Today’s little red mill doesn’t stand where the original mill stood, but is only a stone’s throw away. You can still see two sluices and the old mill race and turbine pit in the ground nearby. You can see Turnback Creek, too.
We were so fortunate that Clyde walked with us to see pieces of the restored dam on Turnback. In 1988, after artist Vivian Boswell bought the property, she obtained the proper approval (Corps of Engineers and others) to construct a new spillway. Just four months later, a “500-year-flood” destroyed the new construction. There are a few parts and pieces left from the project, at the edges.
After the Beals bought the property in 2002, they began to think of restoring it. In 2004, they hired project manager Harold Sullins, who worked at Montauk State Park, east of Licking, Missouri, which also has an old mill onsite.
The property had suffered from the terrible flooding, and none of the equipment or gear had been cleaned since a flood in 1993. Clyde writes, “The project goal was to restore the operations sufficiently to demonstrate to selected visitors how a custom mill might operate in the mid-19th century in the Ozarks. Initially, the existing equipment was cleaned and restored. The bran duster was fitted with screens for corn meal and grits to serve as a sifter, eventually. The restoration of water power was deferred for a later time, so plans for electrically powered equipment were made.”

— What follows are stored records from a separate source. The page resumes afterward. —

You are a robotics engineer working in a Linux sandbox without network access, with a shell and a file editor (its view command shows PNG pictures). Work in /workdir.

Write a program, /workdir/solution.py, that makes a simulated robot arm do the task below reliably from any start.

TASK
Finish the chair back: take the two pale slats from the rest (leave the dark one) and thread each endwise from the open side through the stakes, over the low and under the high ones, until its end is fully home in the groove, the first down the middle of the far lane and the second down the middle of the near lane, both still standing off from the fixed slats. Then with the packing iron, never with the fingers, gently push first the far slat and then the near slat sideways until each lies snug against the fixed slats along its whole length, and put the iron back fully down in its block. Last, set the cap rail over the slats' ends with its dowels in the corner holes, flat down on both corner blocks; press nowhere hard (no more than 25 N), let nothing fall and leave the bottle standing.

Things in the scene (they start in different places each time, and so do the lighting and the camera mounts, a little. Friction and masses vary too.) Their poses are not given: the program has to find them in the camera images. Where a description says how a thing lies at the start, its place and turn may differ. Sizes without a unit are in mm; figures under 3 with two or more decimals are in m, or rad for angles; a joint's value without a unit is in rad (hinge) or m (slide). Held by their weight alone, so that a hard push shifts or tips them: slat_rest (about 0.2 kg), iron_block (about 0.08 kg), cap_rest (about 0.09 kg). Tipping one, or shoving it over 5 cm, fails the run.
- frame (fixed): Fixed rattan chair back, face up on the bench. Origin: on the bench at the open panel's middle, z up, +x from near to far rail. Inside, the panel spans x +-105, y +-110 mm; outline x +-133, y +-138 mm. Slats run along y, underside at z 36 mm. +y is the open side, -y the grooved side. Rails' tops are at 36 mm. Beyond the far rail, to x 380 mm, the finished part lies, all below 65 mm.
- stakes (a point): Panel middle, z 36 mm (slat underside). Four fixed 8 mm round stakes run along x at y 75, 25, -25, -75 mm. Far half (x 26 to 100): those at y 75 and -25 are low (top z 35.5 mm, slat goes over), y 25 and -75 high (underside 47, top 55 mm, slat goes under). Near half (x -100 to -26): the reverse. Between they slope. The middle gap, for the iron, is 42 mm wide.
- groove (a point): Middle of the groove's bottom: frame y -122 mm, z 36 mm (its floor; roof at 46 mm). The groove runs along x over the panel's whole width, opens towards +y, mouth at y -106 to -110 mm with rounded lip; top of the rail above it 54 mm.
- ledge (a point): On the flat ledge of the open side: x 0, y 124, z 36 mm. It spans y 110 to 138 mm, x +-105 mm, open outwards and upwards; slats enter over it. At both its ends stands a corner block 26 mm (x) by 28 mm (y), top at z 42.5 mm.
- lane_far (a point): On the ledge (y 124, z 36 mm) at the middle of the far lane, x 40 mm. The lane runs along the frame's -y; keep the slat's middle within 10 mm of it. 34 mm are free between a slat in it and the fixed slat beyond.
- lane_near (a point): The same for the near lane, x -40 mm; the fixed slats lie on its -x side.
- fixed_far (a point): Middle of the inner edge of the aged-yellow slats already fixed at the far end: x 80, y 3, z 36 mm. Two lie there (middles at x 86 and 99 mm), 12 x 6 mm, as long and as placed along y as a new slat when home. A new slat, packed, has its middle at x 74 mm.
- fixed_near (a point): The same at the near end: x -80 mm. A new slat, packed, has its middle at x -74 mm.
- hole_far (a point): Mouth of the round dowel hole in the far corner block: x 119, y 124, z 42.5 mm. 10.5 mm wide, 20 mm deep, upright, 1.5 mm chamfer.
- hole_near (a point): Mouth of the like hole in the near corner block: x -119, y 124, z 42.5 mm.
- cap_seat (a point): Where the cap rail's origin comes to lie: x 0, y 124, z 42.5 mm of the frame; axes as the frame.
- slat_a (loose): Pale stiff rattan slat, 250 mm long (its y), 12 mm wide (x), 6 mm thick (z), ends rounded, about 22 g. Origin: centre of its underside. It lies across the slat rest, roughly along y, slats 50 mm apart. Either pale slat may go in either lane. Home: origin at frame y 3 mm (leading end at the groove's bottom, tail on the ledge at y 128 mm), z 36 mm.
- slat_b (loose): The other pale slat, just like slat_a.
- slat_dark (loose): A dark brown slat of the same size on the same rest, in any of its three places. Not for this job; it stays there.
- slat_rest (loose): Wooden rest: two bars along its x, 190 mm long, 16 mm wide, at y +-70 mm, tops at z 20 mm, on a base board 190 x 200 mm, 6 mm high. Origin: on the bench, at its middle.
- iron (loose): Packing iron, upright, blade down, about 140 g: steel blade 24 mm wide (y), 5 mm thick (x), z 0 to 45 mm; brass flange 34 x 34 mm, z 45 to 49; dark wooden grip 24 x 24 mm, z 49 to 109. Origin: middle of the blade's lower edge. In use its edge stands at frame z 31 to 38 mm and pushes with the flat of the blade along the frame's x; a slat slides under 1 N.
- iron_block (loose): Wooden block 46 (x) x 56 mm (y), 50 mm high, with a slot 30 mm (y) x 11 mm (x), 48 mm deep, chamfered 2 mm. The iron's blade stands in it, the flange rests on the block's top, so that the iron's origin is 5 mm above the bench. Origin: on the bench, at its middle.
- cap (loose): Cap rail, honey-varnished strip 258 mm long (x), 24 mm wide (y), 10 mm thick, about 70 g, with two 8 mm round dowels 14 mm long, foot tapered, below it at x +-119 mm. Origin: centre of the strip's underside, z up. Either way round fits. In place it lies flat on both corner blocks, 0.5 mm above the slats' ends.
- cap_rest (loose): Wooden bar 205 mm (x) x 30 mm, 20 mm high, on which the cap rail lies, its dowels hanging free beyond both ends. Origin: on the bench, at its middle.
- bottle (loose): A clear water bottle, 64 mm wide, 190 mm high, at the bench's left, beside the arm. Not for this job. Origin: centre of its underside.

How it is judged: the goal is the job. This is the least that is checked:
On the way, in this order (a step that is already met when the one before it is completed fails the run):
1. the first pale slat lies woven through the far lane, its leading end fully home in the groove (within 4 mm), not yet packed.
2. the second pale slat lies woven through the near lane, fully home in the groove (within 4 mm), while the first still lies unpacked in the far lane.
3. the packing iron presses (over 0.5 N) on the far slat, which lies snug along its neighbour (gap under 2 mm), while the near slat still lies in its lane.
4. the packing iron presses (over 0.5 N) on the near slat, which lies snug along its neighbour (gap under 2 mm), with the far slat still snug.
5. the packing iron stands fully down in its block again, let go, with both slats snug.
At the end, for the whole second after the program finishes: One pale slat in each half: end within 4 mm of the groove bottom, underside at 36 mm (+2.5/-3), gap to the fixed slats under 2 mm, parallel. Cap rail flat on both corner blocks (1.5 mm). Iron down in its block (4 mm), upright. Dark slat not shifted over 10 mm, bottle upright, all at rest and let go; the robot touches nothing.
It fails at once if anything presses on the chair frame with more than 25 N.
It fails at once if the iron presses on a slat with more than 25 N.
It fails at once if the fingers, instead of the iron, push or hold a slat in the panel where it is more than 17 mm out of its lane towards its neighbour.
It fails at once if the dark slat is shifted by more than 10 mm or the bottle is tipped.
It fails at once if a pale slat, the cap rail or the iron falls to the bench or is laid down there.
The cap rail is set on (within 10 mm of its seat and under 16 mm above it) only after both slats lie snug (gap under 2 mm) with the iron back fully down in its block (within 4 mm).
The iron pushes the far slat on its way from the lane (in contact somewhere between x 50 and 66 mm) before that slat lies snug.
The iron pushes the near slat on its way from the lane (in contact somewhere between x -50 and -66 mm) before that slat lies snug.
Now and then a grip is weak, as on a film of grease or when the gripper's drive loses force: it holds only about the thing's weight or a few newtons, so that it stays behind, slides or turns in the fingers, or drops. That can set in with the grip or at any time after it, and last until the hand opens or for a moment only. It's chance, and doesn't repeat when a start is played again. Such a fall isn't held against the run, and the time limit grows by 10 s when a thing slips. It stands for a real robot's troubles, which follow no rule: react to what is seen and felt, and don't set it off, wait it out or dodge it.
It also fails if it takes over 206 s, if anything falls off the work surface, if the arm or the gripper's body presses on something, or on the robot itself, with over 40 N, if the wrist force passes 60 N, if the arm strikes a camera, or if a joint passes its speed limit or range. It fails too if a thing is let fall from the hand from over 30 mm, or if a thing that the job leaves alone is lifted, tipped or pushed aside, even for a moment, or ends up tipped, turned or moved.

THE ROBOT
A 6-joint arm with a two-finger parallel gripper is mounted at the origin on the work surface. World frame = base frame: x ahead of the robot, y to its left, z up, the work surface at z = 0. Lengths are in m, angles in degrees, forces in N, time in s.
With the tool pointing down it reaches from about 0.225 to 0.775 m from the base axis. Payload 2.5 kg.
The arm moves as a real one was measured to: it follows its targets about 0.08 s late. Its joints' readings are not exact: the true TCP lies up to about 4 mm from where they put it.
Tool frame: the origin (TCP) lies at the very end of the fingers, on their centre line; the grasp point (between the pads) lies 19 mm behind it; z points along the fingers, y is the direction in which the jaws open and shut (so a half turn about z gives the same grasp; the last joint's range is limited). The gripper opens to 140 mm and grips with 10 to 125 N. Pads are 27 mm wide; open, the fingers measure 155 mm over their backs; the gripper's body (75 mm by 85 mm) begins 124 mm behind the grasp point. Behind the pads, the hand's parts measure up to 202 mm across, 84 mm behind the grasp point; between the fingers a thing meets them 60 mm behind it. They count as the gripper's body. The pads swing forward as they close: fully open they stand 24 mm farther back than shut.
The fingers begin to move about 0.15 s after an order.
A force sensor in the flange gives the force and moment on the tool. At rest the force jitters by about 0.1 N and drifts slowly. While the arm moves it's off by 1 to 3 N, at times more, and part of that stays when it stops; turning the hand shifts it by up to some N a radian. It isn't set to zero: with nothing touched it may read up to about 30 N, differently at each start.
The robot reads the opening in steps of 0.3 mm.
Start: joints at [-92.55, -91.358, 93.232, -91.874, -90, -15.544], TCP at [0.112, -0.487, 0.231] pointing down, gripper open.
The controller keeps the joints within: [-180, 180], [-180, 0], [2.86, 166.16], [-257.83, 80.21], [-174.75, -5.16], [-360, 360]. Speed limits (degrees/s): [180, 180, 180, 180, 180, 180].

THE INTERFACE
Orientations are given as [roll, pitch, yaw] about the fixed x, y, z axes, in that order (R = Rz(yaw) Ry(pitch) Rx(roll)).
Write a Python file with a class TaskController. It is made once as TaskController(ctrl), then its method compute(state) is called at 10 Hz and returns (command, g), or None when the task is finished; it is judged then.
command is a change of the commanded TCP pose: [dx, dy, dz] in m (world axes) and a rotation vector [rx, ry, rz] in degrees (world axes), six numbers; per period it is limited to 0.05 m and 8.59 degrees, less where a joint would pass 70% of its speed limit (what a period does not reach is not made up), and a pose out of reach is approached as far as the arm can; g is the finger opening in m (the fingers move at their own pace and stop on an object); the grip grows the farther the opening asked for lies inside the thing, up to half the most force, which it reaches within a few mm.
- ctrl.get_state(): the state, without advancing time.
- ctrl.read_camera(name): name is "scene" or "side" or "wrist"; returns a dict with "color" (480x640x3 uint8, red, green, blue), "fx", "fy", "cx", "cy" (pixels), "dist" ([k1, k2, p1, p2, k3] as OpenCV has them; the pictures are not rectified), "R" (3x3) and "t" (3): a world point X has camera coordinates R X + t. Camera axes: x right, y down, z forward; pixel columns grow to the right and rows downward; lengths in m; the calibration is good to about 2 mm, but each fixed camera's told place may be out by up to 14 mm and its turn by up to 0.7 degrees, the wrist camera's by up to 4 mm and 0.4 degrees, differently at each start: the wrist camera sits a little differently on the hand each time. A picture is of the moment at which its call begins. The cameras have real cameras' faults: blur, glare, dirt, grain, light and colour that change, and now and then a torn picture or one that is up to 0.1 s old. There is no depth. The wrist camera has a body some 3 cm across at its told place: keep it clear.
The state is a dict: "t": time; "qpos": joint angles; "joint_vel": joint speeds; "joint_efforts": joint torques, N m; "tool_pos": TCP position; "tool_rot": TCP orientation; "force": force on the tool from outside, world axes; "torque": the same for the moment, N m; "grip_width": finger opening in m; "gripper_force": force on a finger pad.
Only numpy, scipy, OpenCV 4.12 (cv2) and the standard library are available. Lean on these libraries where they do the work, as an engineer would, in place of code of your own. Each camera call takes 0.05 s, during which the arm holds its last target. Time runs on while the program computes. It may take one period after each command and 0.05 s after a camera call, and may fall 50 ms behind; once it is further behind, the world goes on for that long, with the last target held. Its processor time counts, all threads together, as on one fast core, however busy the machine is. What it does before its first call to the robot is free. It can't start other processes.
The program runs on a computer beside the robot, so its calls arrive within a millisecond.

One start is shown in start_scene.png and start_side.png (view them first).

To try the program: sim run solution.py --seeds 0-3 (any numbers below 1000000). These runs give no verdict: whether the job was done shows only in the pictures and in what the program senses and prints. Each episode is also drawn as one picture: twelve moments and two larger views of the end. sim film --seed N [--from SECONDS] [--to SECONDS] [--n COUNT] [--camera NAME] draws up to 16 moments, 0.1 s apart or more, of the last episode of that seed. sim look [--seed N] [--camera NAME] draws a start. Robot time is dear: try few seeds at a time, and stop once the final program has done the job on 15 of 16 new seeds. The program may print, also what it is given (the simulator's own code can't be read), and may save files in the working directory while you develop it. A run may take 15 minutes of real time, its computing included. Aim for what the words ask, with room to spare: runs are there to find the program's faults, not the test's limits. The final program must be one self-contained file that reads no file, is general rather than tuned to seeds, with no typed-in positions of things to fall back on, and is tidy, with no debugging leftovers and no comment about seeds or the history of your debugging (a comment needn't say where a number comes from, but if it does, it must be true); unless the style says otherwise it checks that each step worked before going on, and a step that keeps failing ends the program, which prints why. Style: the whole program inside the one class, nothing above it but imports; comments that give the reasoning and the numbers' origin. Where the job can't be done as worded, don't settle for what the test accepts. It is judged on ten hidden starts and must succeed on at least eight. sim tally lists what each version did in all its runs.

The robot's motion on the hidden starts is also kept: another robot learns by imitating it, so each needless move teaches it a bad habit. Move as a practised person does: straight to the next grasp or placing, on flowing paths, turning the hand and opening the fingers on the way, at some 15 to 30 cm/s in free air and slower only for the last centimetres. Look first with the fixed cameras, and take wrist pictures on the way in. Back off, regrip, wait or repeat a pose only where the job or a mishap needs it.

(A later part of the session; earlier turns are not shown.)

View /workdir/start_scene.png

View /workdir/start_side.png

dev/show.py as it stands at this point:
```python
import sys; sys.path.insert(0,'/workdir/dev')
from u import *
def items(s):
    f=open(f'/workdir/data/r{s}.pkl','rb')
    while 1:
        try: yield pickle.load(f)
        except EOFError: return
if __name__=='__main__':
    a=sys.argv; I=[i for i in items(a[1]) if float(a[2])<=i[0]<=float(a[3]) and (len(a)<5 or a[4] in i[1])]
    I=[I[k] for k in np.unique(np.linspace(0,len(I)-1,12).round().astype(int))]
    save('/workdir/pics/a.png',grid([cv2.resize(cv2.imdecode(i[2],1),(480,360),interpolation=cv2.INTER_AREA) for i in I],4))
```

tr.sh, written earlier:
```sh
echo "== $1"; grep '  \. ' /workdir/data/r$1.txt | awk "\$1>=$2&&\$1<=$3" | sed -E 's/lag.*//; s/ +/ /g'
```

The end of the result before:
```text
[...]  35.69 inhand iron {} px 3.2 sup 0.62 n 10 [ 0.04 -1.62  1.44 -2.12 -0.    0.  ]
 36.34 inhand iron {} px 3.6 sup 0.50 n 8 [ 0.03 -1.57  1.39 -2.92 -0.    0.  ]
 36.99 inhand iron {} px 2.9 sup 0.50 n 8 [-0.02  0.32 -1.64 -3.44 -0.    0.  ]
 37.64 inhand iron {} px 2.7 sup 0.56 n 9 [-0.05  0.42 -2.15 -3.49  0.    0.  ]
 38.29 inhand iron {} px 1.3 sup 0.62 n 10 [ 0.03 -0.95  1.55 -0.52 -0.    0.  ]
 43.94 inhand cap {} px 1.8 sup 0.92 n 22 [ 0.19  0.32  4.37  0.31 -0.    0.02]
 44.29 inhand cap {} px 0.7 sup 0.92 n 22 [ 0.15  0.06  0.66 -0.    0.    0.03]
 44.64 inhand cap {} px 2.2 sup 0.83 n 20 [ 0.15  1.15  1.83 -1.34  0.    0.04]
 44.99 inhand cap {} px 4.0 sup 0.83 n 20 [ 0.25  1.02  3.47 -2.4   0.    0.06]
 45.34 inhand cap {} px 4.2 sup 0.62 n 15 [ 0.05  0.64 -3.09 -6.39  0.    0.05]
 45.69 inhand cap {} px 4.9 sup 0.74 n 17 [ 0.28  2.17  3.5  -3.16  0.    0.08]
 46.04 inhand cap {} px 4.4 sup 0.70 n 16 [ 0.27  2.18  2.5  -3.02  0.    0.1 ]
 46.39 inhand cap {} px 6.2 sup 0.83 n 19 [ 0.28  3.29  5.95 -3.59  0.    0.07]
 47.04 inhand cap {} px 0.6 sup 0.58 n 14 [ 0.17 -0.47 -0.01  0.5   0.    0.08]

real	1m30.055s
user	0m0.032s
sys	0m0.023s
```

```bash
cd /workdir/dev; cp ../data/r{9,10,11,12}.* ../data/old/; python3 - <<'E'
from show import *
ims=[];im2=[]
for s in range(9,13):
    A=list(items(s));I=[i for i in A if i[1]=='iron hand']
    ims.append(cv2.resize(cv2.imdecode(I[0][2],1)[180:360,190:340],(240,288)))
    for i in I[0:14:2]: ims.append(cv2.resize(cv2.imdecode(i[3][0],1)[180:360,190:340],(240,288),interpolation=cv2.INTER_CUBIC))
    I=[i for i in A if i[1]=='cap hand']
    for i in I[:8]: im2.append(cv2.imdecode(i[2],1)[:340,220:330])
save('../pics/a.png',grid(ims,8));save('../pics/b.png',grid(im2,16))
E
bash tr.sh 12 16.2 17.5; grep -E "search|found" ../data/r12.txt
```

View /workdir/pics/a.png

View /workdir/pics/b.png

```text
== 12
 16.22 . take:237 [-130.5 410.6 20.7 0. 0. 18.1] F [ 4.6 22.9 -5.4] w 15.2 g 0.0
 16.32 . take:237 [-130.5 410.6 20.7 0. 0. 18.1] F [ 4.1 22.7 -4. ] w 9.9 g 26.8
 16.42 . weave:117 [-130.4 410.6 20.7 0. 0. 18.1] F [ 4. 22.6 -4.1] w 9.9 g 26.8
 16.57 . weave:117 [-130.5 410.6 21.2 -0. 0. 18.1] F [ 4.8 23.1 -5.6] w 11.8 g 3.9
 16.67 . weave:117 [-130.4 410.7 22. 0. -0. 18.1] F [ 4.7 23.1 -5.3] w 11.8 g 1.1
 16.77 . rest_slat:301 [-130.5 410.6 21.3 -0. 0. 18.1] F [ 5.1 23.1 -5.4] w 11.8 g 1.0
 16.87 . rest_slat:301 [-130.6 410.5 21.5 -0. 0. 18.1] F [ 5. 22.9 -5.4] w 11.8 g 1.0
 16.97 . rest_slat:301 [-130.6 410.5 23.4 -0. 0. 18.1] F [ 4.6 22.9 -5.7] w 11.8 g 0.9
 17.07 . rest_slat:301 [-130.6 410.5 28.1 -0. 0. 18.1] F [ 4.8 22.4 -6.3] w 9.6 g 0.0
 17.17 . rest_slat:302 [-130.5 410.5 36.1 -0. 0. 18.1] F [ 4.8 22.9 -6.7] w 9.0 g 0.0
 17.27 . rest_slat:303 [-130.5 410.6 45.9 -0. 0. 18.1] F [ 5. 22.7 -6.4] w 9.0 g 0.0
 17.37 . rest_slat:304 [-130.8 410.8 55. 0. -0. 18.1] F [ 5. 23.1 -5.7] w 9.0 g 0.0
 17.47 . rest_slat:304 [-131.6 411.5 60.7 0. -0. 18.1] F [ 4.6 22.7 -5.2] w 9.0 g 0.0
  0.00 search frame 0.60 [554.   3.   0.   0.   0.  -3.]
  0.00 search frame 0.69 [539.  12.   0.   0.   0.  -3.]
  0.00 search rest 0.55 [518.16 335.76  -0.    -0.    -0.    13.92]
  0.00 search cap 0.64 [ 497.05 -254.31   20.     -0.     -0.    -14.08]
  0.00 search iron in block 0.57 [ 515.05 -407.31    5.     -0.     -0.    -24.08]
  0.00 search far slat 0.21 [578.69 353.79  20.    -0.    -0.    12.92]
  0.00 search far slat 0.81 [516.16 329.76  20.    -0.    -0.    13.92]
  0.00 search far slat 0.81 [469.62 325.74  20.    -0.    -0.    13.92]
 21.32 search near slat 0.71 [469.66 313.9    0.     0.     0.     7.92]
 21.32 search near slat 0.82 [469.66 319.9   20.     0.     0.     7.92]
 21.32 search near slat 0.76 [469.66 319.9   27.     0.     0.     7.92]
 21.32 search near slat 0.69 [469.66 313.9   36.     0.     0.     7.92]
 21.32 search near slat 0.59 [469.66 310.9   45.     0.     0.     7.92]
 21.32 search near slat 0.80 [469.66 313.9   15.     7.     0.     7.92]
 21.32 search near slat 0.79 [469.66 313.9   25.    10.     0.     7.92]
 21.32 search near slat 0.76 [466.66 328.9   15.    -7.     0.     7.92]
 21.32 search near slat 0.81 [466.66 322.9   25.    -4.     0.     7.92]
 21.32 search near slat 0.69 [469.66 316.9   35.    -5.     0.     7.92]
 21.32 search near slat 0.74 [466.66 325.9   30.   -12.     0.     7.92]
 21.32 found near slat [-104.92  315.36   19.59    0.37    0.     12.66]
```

And, of course, there were more projects in the works for the Beals … Clyde and Janet told tales of slogging away for more than 72 hours after a recent flooding a few years ago, to haul mud from the basement of the mill building – in buckets handed up and dumped out. They said it was back-breaking work.
Clyde offered to show us more of the 50-acre property, which has a walking trail with 27 cairns.
He is like a mountain goat, with his sneakers on, winding his way uphill through scrabble and showing us the improvements he has made throughout the years to his beloved property.
He and Janet may be in the sunset years of their lives, and they may not be able to dig out mud from flooding anymore, but they can look upon their mill with pride and satisfaction that for this generation, they have made a difference.
When asked why he decided to spend his retirement years restoring this old mill, Clyde summed it up: “I feel the need to be productive.”
You can see Britain Mill from the road. The address is 5922 Lawrence 1207, Ash Grove, Missouri, which is about 20 miles southwest of Springfield, Missouri.